On January 29, 1990, the 9 wins, 0 losses Camacho boxed at the Trump Plaza Hotel and Casino in Atlantic City, being defeated in a minor upset, by the 7 wins, 11 losses and 4 draws (ties) Sammy Ruiz by a six rounds judges' majority decision. One judge scored the fight a tie, while the two others saw Ruiz win it, therefore giving Camacho his first defeat as a professional boxer.

Two more wins followed his first loss before Camacho scored what was perhaps the biggest win of his career: faced with the then 4 wins, 10 losses and 2 ties Darryl Pinckney, Camacho scored a 12 rounds split-decision points win, with two judges seeing him as the winner and one seeing him as the loser, to lift the Florida State Super Bantamweight championship on June 30, 1990, at the Lee County Civic Center in North Fort Myers.

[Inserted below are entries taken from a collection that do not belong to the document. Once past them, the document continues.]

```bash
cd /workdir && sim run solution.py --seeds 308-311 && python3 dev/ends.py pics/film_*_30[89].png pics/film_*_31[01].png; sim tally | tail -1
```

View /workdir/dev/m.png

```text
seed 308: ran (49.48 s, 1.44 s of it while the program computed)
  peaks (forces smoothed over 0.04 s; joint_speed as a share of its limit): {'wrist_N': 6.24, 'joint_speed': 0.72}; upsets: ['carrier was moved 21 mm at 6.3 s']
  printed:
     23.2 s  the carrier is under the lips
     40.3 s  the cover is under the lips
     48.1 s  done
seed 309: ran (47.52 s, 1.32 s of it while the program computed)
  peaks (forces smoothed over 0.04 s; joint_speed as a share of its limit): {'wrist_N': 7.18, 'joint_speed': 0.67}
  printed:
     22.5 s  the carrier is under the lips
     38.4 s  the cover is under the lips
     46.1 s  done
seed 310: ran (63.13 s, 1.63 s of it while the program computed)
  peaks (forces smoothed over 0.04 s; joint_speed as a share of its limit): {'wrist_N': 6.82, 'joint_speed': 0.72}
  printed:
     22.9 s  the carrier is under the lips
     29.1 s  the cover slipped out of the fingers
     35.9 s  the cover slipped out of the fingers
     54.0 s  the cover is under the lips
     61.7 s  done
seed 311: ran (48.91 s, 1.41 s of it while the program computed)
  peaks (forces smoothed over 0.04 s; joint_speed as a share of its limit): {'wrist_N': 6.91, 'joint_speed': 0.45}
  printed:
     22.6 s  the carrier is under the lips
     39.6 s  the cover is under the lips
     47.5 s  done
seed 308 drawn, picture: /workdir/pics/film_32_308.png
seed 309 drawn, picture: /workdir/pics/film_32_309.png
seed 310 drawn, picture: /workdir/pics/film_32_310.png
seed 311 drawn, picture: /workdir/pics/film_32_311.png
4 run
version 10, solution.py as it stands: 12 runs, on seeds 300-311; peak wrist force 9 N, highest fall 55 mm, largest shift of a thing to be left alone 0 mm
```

Despite finishing his career with a losing record, Pinckney scored big wins over world champions Prudencio Cardona, Junior Jones and Guty Espadas Jr.

On November 27, 1991, Camacho boxed with José "Yungo" Badillo, who was undefeated in seven previous contests, in San Juan. He lost to Badillo by an extremely close, eight rounds unanimous decision, losing by one point on two of the judges' scorecards and by two on the third card. Badillo would later challenge Tom Johnson and Naseem Hamed for world championships, losing to both.

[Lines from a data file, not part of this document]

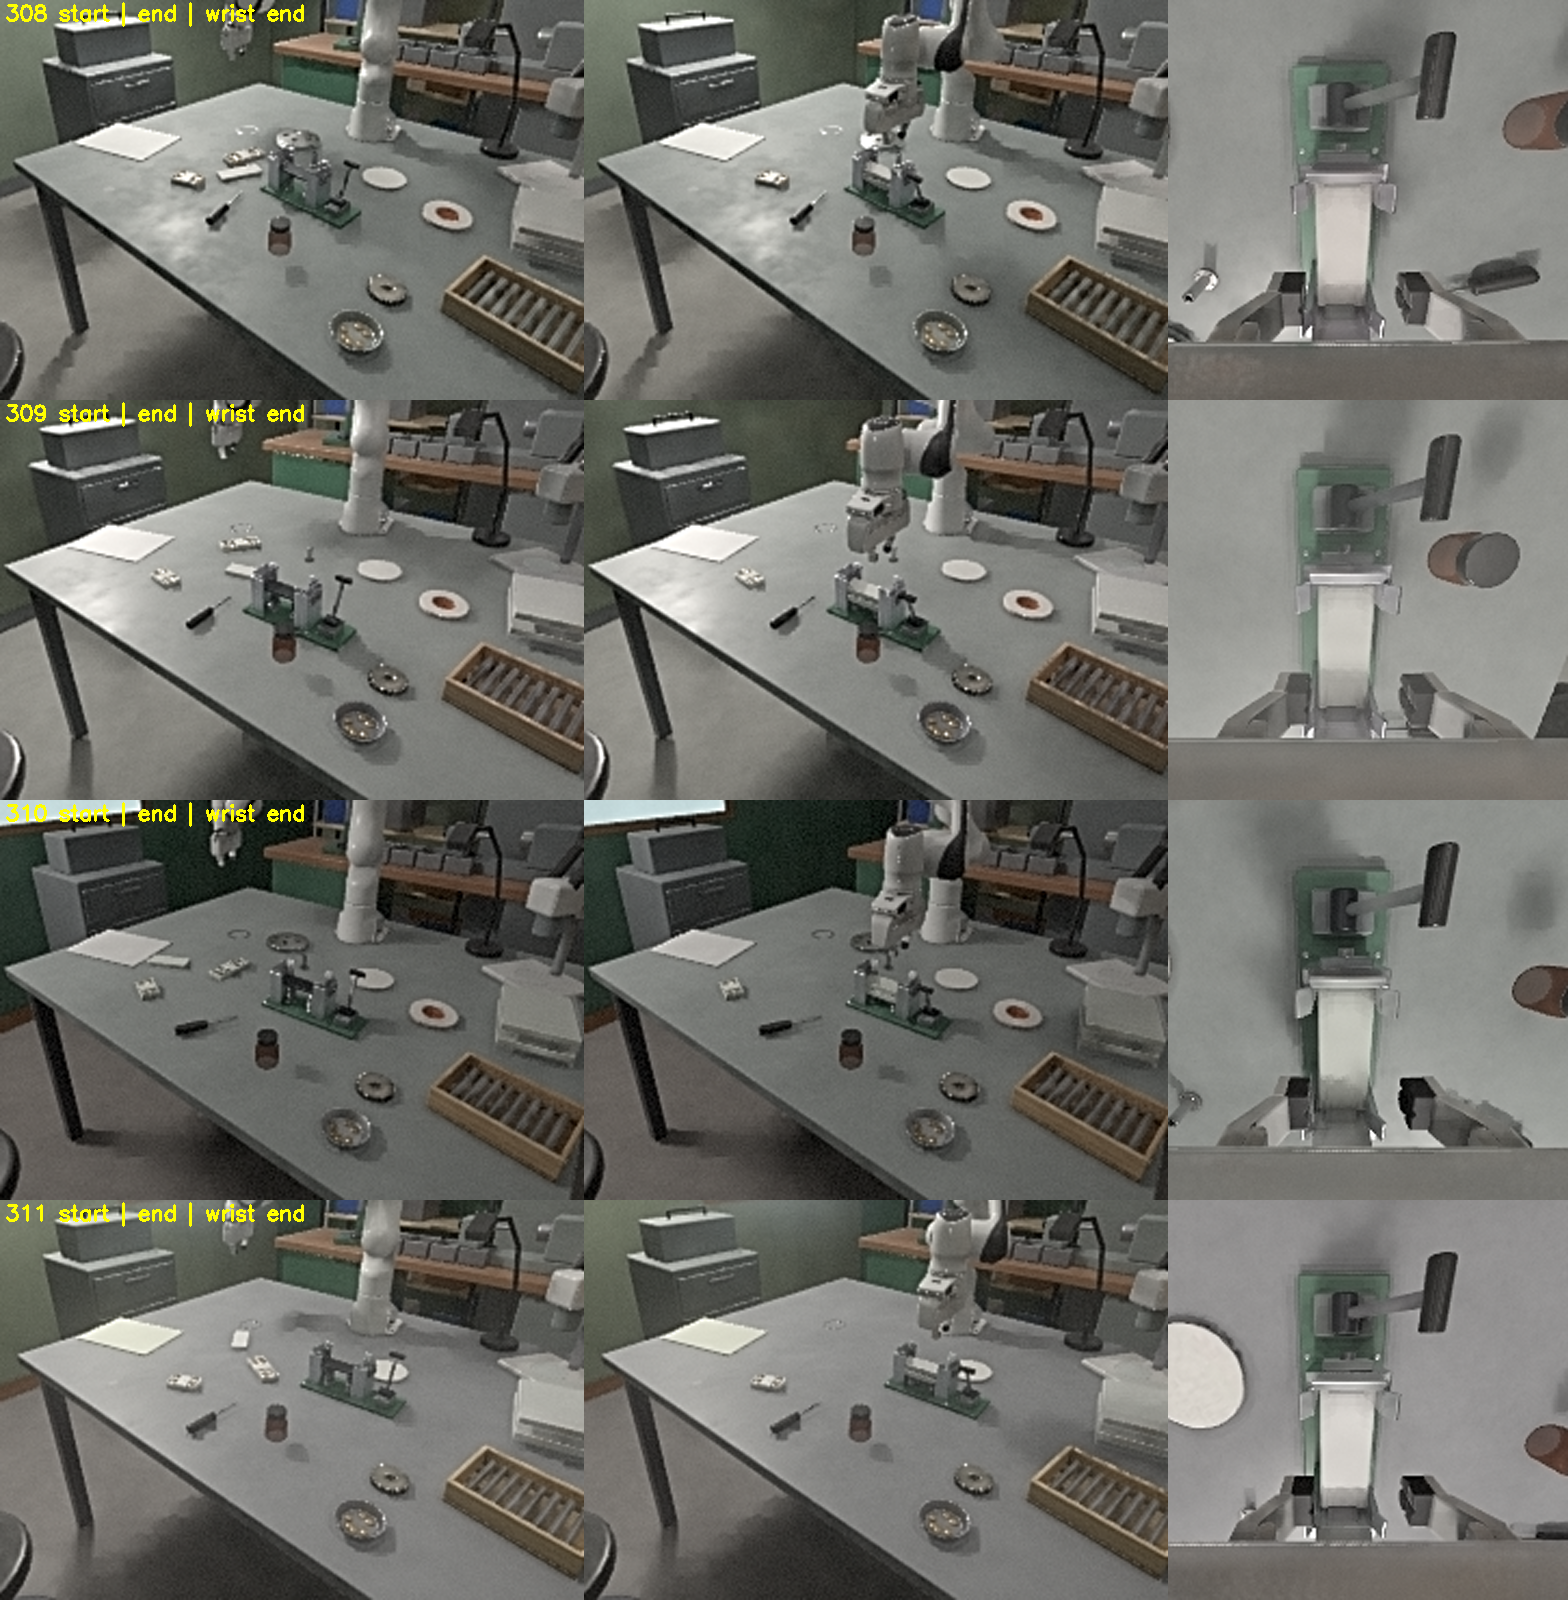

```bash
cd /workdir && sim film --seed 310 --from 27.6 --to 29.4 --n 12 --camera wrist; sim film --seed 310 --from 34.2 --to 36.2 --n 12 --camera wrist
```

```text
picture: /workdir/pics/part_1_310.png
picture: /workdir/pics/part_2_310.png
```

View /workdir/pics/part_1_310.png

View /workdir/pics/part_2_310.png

After one win following the Badillo loss, Camacho met the 12-3 Mexican, Alberto Cepeda, for the WBF Super-Bantamweight championship, on May 27, 1992, in San Juan. Camacho won the lightly regarded title by a ninth-round knockout.

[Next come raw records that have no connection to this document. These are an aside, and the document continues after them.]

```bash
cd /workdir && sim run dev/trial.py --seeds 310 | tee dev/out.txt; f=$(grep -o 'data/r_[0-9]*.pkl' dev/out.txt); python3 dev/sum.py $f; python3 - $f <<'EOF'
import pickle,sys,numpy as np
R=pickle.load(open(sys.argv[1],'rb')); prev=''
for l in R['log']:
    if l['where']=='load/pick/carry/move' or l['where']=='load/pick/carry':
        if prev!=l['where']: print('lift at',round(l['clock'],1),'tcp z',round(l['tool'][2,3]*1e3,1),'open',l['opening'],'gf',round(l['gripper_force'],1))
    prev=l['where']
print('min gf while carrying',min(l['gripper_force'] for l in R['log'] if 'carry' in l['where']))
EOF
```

Camacho then fought Orlando Fernandez, a former WBO world Super-Bantamweight champion, on September 4, 1992, at San Juan. Camacho lost a relatively close but unanimous ten rounds decision to his 13 wins, 5 losses opponent in a contest which the WBF did not regard as a championship fight. The closeness and competitiveness of their first bout led Camacho and Fernandez to have a rematch soon afterwards, this time with Camacho's WBF Super Bantamweight title on the line. Their rematch was held on December 9, 1992, in San Juan and this time, Fernandez won more comprehensively, winning by a twelve-rounds unanimous decision by scores of 117–112 on two of the judges' scorecards and 116–112 on the third one.

==World title fight==
Two wins followed the second loss to Fernandez, and then, Camacho was ranked in the Super Bantamweight division by the IBF, one of boxing's four major recognized world championship organizations. In November 1994, Camacho traveled to South Africa, where on November 19 of that year, he challenged IBF world champion, the 24 wins, 2 losses Vuyani Bungu at the Carousel Casino at Hammanskraal. Camacho won a couple of rounds on the judges' scorecards, but he still lost by a twelve rounds unanimous decision, with scores of 119–110, 117-111 and 118–111, all against him.

==Rest of career==
Camacho fought sporadically after his world title try. In the next sixteen years, he held four contests, winning three and losing his last one, which was held when he was 44 years old already, on September 11, 2009, against the 5 wins, 2 losses and 1 draw Adrian Perez. Camacho, who had been without a fight for almost one decade, lost that fight by six rounds unanimous decision, at the Fort Myers Skatium in Fort Myers.

==Professional boxing record==
Camacho won 20 and lost 6 of his fights, with 7 wins and 0 losses by knockout.

==Run ins with the law==
In 2005, Camacho was convicted of 12 burglary and grand theft charges and sentenced to five years in jail.

Camacho was later sentenced to fifteen years in jail for burglary and theft.

==Health problems==
Camacho suffers from residual head trauma and dementia related to his boxing career.

==Personal life==
Camacho dated a woman named Betsy Santiago. He has two children.